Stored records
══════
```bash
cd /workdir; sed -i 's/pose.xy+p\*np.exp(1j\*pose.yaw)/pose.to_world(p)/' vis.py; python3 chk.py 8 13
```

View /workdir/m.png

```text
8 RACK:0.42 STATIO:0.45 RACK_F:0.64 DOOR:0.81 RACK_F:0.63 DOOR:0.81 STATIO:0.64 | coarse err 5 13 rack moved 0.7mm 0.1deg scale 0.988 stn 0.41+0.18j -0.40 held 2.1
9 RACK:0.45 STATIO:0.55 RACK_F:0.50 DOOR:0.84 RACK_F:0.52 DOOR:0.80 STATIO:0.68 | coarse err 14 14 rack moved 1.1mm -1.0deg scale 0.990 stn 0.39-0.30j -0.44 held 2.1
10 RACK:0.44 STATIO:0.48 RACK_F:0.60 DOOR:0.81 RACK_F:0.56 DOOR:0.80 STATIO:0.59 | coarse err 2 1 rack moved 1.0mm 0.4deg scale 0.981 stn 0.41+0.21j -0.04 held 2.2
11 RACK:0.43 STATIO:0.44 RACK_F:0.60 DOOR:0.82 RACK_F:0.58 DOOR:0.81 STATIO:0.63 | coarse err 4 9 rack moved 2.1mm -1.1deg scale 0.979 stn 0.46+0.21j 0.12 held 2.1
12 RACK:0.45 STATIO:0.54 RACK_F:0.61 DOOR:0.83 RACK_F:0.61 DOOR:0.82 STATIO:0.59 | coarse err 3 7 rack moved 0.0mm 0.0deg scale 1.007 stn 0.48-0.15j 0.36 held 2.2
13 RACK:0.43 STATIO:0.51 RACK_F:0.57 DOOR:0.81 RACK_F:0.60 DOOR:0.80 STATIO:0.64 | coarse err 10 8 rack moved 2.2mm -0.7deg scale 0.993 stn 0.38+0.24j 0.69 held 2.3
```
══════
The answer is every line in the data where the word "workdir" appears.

cd /workdir; sed -i 's/pose.xy+p\*np.exp(1j\*pose.yaw)/pose.to_world(p)/' vis.py; python3 chk.py 8 13
View /workdir/m.png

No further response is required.